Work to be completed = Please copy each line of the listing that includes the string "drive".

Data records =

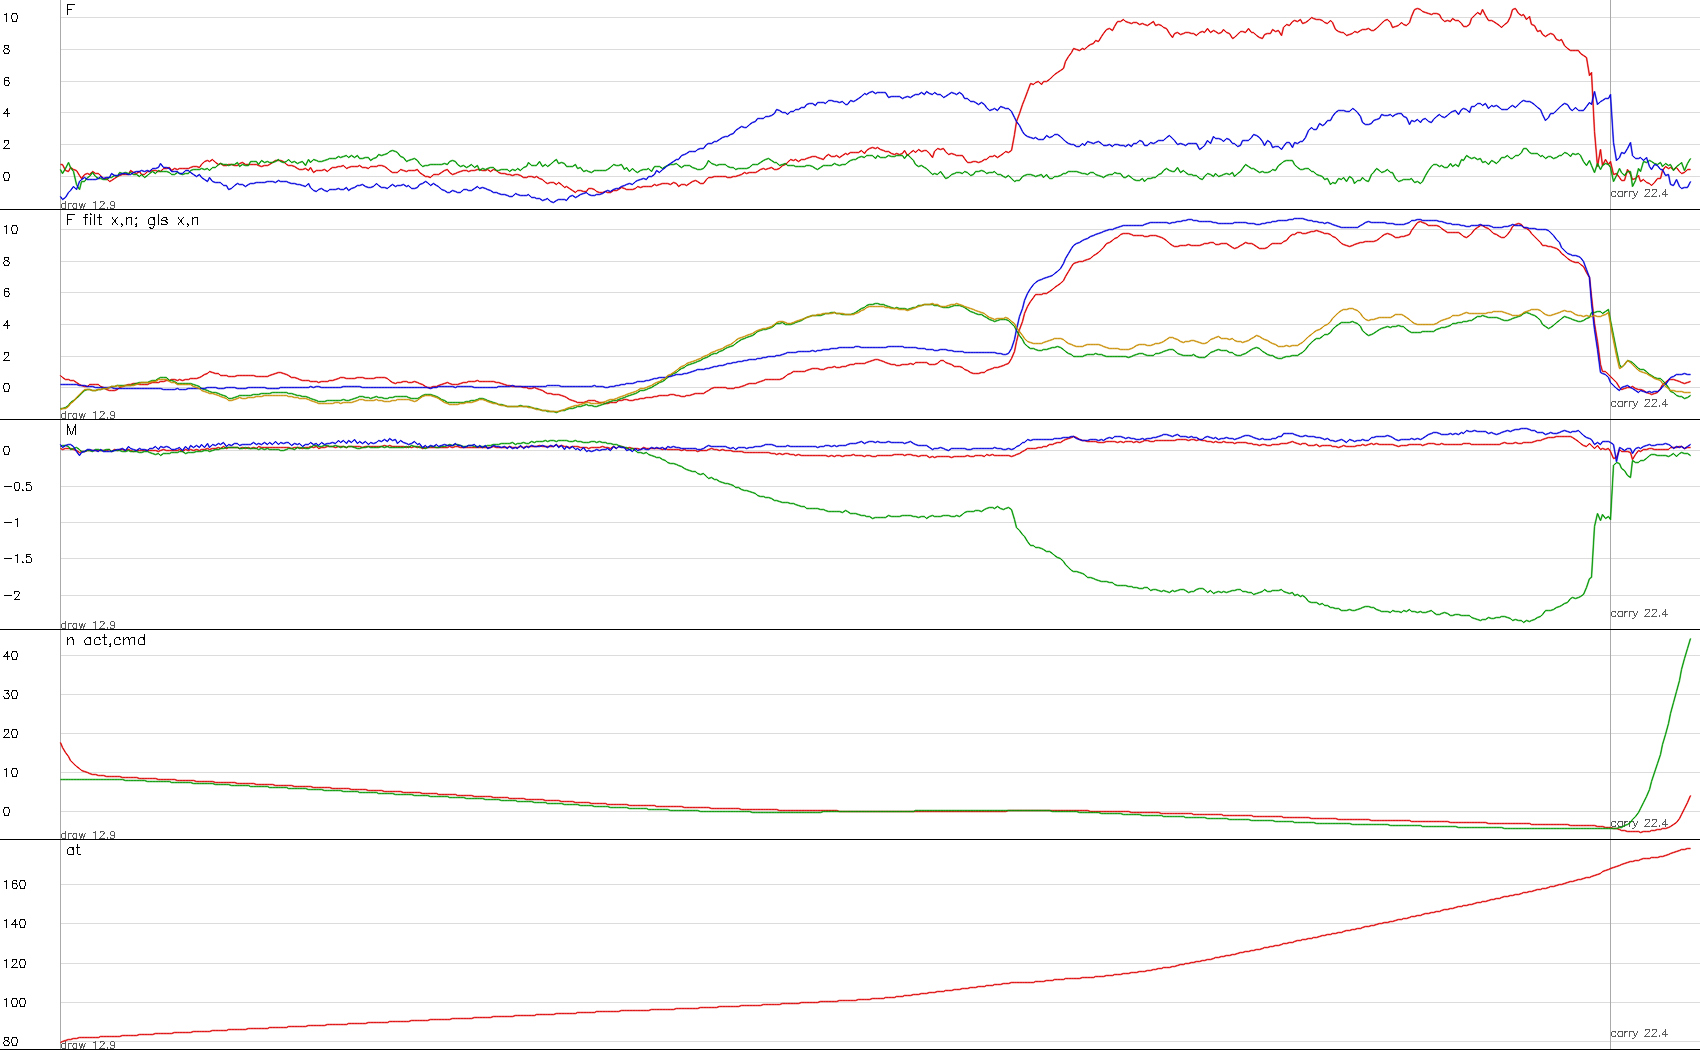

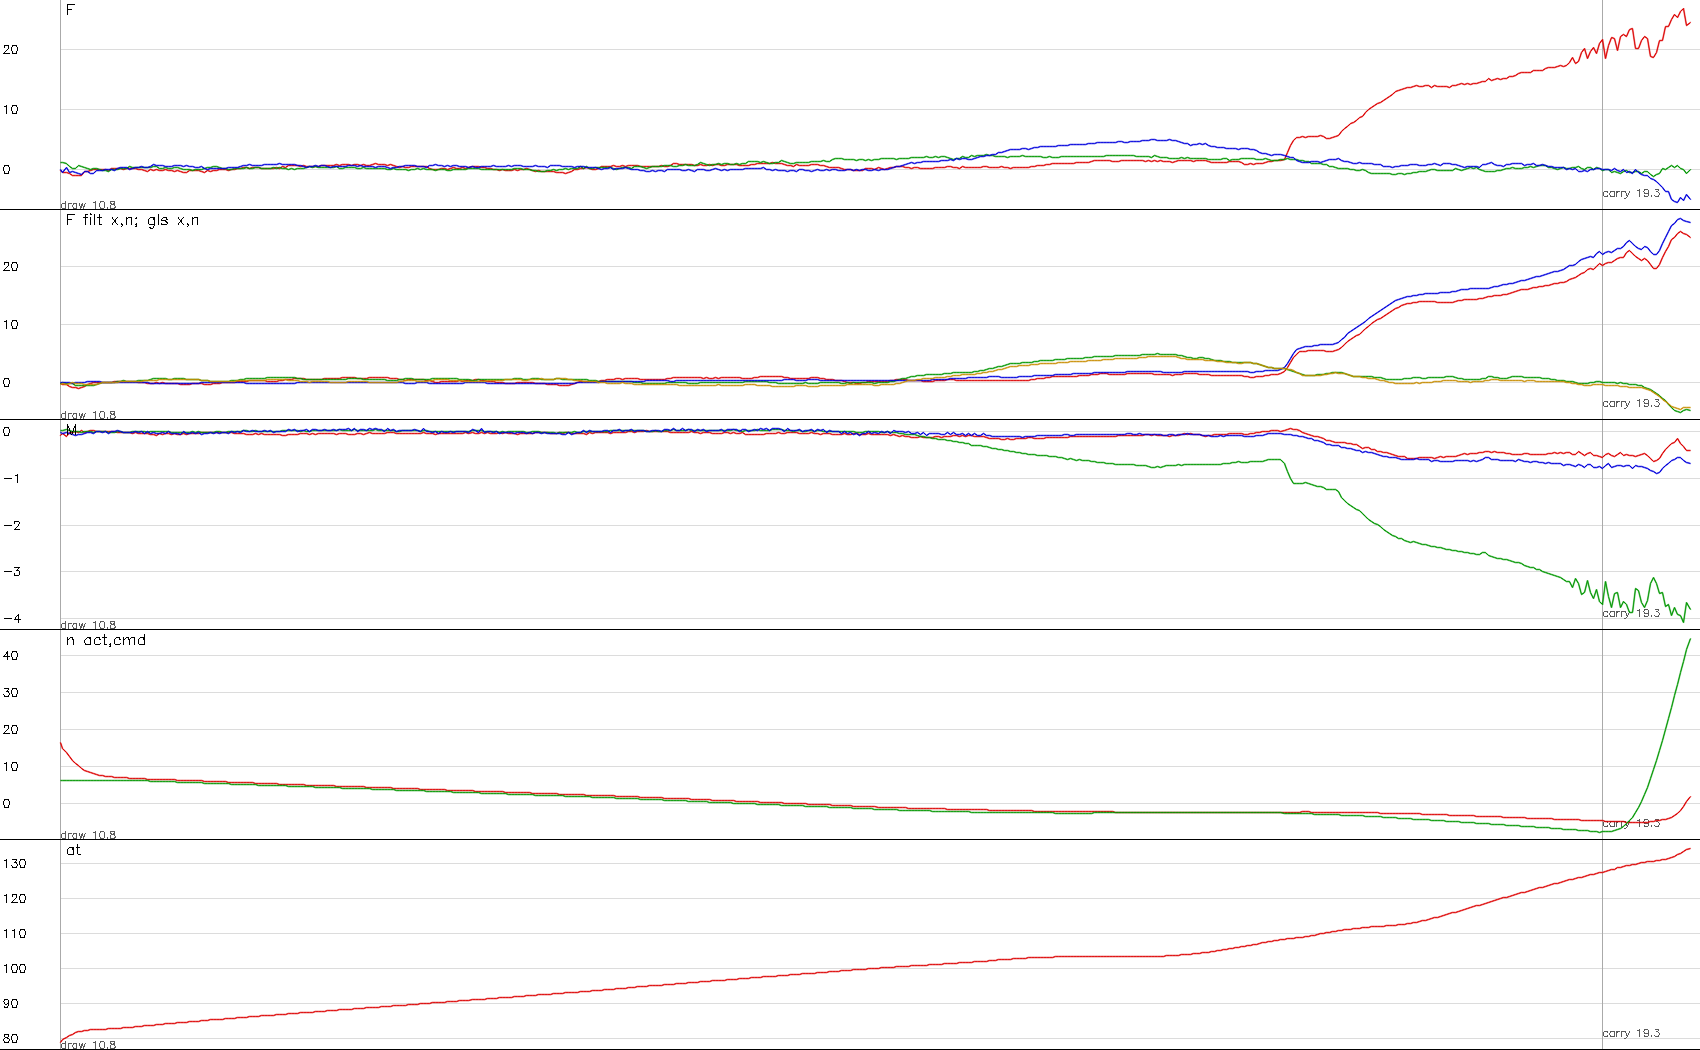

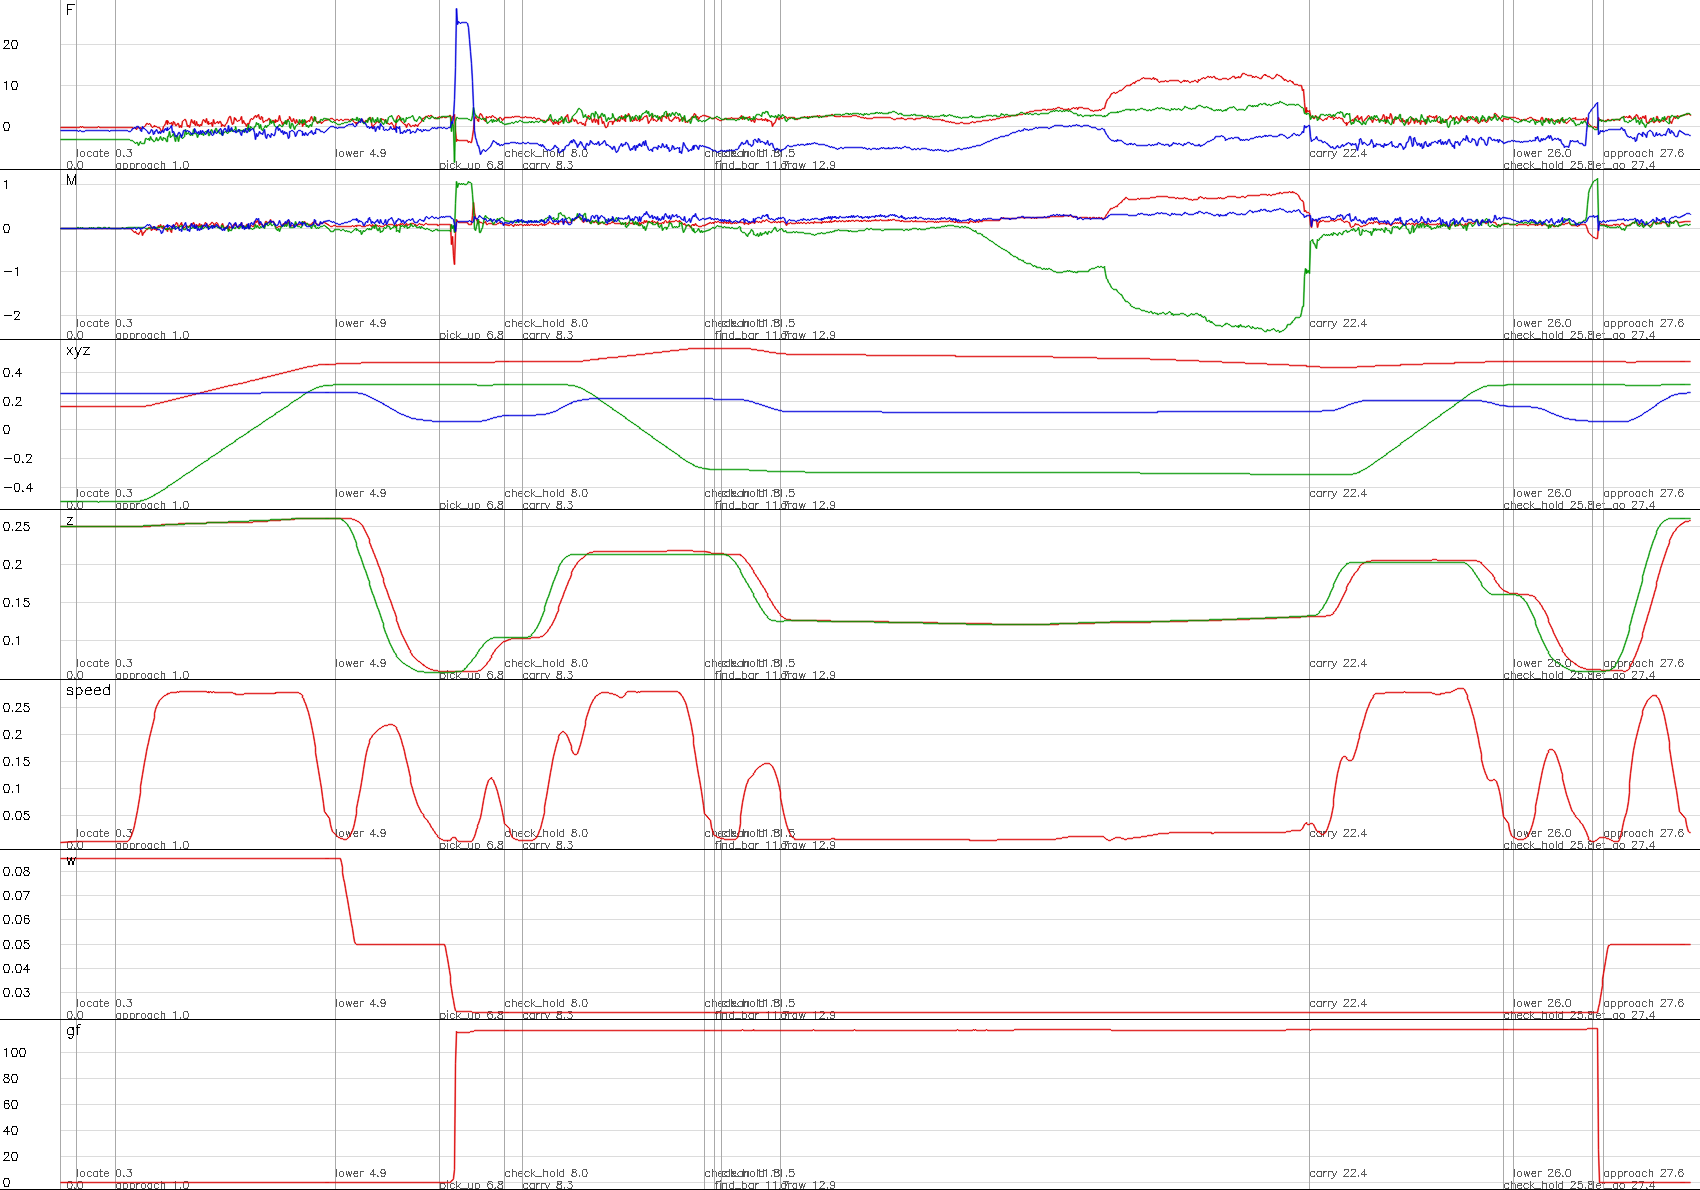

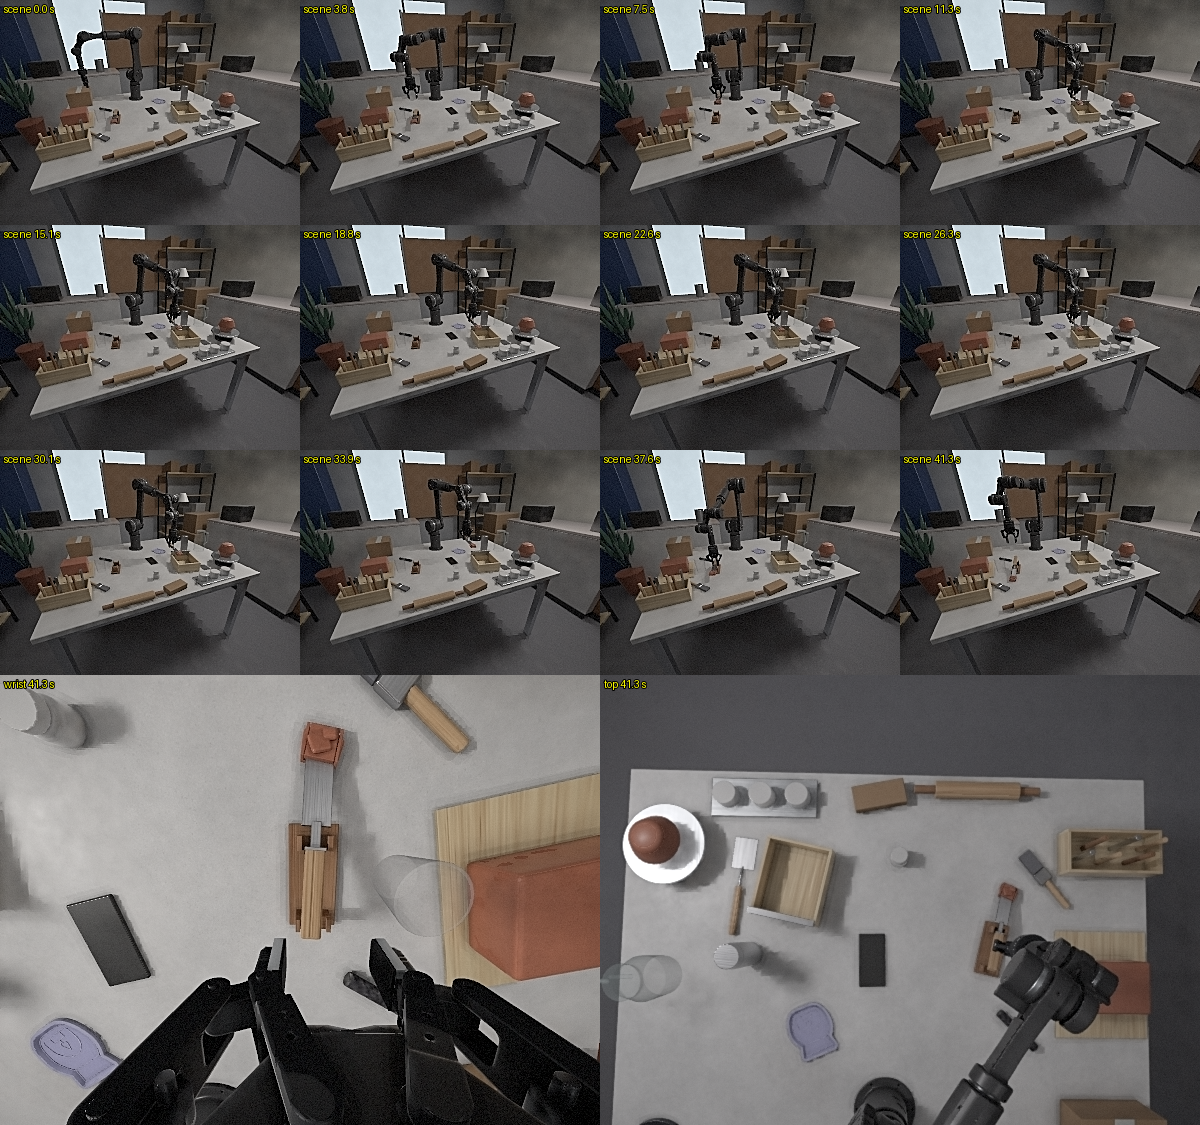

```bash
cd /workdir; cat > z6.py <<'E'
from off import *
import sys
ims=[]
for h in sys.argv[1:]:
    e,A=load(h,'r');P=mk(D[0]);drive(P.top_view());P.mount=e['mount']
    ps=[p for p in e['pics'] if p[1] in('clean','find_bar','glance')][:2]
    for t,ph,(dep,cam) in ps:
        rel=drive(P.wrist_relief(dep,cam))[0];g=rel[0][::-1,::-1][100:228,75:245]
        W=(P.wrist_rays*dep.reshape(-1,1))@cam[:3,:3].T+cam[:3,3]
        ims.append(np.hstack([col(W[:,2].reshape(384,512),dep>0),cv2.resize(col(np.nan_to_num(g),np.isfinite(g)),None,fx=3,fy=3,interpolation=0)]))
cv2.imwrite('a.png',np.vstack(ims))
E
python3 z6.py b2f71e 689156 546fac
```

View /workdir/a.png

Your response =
    e,A=load(h,'r');P=mk(D[0]);drive(P.top_view());P.mount=e['mount']
        rel=drive(P.wrist_relief(dep,cam))[0];g=rel[0][::-1,::-1][100:228,75:245]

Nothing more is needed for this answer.